Memórias vilacondenses (XIII)
Na esquina da Bento de Freitas com o jardim, era o mini-hiper-mercado da Praia. A salvação da comunidade. O "Sr. Mário", está tudo dito. Um espaço com menos área do que pé-alto, e cascatas de rolos de papel higiénico jorrando sobre bolas de queijo flamengo, garrafões de lexívia à mistura com garrafões de vinho, cêras e patês, cerveja, venenos, azeite, uma amálgama engarrafada, sacas de tudo quanto há - arroz, massas, pós suspeitos - graxa e conservas, enfim um labirinto indecifrável para todos menos para o Sr. Mário, a sua Sameirinho e talvez mais uma ou duas previlegiadas ao seu serviço.
Um balcão caprichosamente curvilíneo não bastava para os muitos clientes da casa. A espera vinha até cá fora ao passeio. Felizmente a chuva de Vila do Conde era um mito derivado do nevoeiro, uma simples questão de camisolas apenas.
O patrão - o Sr. Mário - não levantava o rabo da caixa registadora, sempre de lápis na mão. Quais calculadoras! E conhecia toda a gente, reverencialmente tratava toda a gente em mesuras ao mais puro estilo das côrtes setecentistas. Anunciasse eu o nome da minha querida Avó e levaria a arca inteira dos gelados Olá!, se a pedisse... Mas não, estupidamente tinham-me ensinado que não...
Já posteriormente mudou para espaço maior. Deixou aquele recanto, o encanto daqueles armários forrados a produtos, as janelas onde desbotavam ao sol bisnagas e latas, sei lá o que mais. Novidades dum tempo de que não sou testemunha presencial.
Antes, porém, era ali, paredes amareladas, os trocos de tostões dados em espécie, digo, em rebuçados, mais os recados à Ex.ma Senhora minha Avó. Numa multiplicidade de vénias, erguendo-se mesmo à despedida, ligeiramente, na sua cadeira diante da registadora.

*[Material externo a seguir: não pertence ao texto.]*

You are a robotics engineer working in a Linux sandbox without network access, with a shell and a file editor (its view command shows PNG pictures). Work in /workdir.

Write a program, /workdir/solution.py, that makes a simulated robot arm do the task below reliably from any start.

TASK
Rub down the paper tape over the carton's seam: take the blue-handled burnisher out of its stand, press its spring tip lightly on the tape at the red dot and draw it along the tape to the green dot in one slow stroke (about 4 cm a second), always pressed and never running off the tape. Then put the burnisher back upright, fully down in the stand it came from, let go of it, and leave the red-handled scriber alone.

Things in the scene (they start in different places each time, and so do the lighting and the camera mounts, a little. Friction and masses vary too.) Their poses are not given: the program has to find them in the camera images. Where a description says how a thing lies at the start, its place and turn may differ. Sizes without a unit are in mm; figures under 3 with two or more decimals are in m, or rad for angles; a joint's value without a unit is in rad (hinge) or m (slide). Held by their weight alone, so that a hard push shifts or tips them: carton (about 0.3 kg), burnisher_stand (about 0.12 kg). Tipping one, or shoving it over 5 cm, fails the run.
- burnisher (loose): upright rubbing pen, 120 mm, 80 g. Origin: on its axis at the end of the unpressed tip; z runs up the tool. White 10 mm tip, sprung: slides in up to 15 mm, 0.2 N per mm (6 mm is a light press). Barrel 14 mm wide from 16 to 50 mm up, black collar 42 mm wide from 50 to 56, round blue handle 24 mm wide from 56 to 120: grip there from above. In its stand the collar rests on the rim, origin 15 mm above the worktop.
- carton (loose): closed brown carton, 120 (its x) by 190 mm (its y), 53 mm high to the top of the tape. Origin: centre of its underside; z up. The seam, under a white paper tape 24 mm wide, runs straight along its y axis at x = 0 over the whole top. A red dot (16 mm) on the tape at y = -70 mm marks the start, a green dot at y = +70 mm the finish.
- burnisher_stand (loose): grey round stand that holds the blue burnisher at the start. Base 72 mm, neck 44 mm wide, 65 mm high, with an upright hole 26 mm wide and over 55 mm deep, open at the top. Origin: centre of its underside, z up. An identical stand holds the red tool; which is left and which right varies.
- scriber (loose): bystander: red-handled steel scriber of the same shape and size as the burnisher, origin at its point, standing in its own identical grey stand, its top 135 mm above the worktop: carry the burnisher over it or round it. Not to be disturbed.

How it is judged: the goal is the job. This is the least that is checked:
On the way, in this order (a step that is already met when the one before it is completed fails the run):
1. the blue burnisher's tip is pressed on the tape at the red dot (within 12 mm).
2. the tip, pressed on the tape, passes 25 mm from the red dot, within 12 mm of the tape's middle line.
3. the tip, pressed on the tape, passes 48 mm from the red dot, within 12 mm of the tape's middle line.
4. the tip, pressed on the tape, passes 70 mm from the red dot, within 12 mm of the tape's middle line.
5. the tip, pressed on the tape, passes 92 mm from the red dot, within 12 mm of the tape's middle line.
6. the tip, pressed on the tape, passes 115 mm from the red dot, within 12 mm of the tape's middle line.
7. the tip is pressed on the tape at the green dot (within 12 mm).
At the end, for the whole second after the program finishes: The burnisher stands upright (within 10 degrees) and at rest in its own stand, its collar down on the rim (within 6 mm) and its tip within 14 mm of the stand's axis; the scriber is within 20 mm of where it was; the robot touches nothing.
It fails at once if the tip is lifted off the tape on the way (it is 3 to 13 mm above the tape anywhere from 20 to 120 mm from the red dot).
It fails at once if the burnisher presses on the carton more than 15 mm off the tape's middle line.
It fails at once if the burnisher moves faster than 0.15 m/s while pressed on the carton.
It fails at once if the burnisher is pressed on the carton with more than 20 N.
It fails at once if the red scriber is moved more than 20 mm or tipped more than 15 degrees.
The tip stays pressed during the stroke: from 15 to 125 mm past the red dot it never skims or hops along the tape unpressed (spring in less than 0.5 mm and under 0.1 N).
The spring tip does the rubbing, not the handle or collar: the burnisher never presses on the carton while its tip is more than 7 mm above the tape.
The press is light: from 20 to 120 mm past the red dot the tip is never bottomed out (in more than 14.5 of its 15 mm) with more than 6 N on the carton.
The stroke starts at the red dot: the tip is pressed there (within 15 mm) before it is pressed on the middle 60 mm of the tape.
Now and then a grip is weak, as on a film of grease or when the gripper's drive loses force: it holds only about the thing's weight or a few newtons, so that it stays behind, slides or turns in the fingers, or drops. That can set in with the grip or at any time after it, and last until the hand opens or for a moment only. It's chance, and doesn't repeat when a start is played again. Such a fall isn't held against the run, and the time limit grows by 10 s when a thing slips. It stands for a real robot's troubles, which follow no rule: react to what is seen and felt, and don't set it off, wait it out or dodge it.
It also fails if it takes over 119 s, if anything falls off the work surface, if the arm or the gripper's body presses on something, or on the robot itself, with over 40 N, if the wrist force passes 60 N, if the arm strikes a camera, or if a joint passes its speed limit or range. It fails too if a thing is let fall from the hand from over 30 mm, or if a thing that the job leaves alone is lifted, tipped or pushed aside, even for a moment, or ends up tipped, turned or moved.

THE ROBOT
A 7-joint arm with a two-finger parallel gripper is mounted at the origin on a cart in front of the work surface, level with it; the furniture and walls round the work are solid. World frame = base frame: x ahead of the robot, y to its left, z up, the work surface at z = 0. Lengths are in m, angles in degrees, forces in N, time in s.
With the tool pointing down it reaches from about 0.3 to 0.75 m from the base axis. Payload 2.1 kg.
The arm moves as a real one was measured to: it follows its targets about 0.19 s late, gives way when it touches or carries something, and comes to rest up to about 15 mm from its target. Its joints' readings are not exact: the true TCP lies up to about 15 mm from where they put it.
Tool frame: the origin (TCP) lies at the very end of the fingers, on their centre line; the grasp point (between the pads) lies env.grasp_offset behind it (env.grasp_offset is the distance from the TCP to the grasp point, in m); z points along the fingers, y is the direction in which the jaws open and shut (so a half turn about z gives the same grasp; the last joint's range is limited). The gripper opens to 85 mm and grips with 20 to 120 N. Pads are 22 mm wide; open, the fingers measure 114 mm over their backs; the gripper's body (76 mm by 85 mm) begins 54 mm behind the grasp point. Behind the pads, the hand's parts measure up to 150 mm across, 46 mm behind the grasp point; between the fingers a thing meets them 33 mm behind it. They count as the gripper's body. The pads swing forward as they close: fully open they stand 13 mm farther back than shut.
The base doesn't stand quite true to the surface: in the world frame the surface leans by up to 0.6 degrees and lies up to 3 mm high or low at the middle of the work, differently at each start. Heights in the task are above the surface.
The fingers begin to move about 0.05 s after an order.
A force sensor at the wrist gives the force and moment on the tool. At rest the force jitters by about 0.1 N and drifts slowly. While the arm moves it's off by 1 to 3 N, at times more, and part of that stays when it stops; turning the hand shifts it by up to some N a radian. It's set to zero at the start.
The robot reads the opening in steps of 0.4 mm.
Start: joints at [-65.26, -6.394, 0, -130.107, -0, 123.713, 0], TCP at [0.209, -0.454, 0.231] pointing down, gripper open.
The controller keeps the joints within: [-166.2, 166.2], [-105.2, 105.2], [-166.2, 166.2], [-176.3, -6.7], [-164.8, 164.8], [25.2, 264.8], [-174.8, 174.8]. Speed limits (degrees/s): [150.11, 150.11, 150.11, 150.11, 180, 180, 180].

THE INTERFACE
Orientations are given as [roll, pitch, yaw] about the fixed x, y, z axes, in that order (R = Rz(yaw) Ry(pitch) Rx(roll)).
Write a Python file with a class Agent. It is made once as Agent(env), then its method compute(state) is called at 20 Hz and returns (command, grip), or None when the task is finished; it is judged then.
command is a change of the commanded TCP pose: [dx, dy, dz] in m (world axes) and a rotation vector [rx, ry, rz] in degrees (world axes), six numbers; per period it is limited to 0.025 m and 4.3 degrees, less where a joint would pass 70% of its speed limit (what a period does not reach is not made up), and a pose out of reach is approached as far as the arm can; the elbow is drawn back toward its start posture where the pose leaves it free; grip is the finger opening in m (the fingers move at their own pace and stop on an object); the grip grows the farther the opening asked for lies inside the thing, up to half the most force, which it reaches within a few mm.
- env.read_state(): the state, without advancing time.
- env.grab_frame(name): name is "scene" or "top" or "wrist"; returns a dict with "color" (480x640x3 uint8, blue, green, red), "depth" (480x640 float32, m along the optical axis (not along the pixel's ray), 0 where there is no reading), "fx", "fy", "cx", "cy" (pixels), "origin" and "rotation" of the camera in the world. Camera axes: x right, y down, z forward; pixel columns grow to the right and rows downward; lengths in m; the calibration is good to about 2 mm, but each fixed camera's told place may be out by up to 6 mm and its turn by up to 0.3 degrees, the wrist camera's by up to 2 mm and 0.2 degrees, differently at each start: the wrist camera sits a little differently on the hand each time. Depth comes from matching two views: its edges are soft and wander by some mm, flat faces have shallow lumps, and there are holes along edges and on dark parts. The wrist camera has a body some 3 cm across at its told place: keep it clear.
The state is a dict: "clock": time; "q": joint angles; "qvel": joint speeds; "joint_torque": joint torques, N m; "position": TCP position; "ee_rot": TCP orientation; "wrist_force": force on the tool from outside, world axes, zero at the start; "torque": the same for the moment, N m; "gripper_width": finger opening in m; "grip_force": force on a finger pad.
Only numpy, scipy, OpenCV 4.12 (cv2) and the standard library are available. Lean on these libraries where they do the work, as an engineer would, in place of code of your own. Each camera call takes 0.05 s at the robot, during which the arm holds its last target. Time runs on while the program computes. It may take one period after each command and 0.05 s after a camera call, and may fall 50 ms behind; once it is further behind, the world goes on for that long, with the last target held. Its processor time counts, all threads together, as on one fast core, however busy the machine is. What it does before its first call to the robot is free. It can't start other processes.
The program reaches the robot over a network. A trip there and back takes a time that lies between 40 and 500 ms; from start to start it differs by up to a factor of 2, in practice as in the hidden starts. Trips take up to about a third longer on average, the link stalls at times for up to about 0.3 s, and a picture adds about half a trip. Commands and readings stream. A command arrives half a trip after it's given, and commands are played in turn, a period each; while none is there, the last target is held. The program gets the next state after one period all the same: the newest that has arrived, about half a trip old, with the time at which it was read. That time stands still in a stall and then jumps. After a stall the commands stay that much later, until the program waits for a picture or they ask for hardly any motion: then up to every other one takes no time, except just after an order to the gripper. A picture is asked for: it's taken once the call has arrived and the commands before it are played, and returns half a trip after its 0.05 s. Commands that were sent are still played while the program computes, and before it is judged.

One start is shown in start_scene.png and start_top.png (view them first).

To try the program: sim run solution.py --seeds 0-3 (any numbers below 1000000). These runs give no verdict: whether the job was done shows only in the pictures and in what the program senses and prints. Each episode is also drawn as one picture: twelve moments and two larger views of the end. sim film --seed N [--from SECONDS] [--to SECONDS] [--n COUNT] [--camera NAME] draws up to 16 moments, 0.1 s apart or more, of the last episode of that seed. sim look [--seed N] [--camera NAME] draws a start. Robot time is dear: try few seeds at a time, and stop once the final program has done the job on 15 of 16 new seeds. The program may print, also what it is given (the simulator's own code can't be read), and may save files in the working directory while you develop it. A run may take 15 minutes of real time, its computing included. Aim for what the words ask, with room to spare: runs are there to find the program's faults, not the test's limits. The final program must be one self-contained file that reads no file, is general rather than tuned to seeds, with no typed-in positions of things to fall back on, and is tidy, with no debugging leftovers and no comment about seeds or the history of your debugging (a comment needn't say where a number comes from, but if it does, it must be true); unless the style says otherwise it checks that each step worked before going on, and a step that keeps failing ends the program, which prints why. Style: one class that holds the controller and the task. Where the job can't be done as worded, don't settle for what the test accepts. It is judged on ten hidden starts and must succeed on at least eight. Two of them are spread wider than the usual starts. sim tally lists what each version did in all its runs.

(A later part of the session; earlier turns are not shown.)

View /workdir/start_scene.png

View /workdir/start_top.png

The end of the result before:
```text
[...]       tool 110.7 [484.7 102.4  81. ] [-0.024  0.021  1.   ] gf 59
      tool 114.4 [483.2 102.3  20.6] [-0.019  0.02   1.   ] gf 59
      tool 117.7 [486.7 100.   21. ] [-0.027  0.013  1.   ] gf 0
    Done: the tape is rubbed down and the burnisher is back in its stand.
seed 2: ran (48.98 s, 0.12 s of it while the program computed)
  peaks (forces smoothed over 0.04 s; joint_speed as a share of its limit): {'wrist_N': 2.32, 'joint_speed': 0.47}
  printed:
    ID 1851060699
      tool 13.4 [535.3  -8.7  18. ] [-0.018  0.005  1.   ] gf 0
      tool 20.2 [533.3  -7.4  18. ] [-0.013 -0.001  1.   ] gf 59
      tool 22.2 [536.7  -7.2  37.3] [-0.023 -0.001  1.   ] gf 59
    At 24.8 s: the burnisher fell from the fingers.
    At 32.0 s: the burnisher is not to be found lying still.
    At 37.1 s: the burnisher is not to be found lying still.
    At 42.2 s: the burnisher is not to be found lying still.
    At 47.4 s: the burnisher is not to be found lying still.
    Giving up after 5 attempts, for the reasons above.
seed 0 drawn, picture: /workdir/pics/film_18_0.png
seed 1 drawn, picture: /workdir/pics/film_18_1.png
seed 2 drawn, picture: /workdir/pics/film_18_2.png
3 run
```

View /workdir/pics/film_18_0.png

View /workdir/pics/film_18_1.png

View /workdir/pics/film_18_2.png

Conhecedor profundo da comunidade veraneante, houve um episódio tremendo de lapso ou distração. Fenómeno estranhíssimo de que foi protagonista um reputado médico lisboeta. Isto quando andavam em moda as calças claras e umas camisolas de gola alta (as senhoras recordarão o tecido...) usadas no estio - sobretudo no vilacondense... - e os blazers de trespasse, botões dourados com âncoras em baixo-relevo. Ignoro o que o Dr. António Dias-Costa terá comprado lá. Sei apenas que, aprestando-se ao pagamento, perante o seu traje, o Sr. Mário sempre respeitoso, levantou-se do seu poiso na registadora e inquiriu, quase em sentido:
- Fará V. Ex.cia o favor de dizer, Senhor Almirante!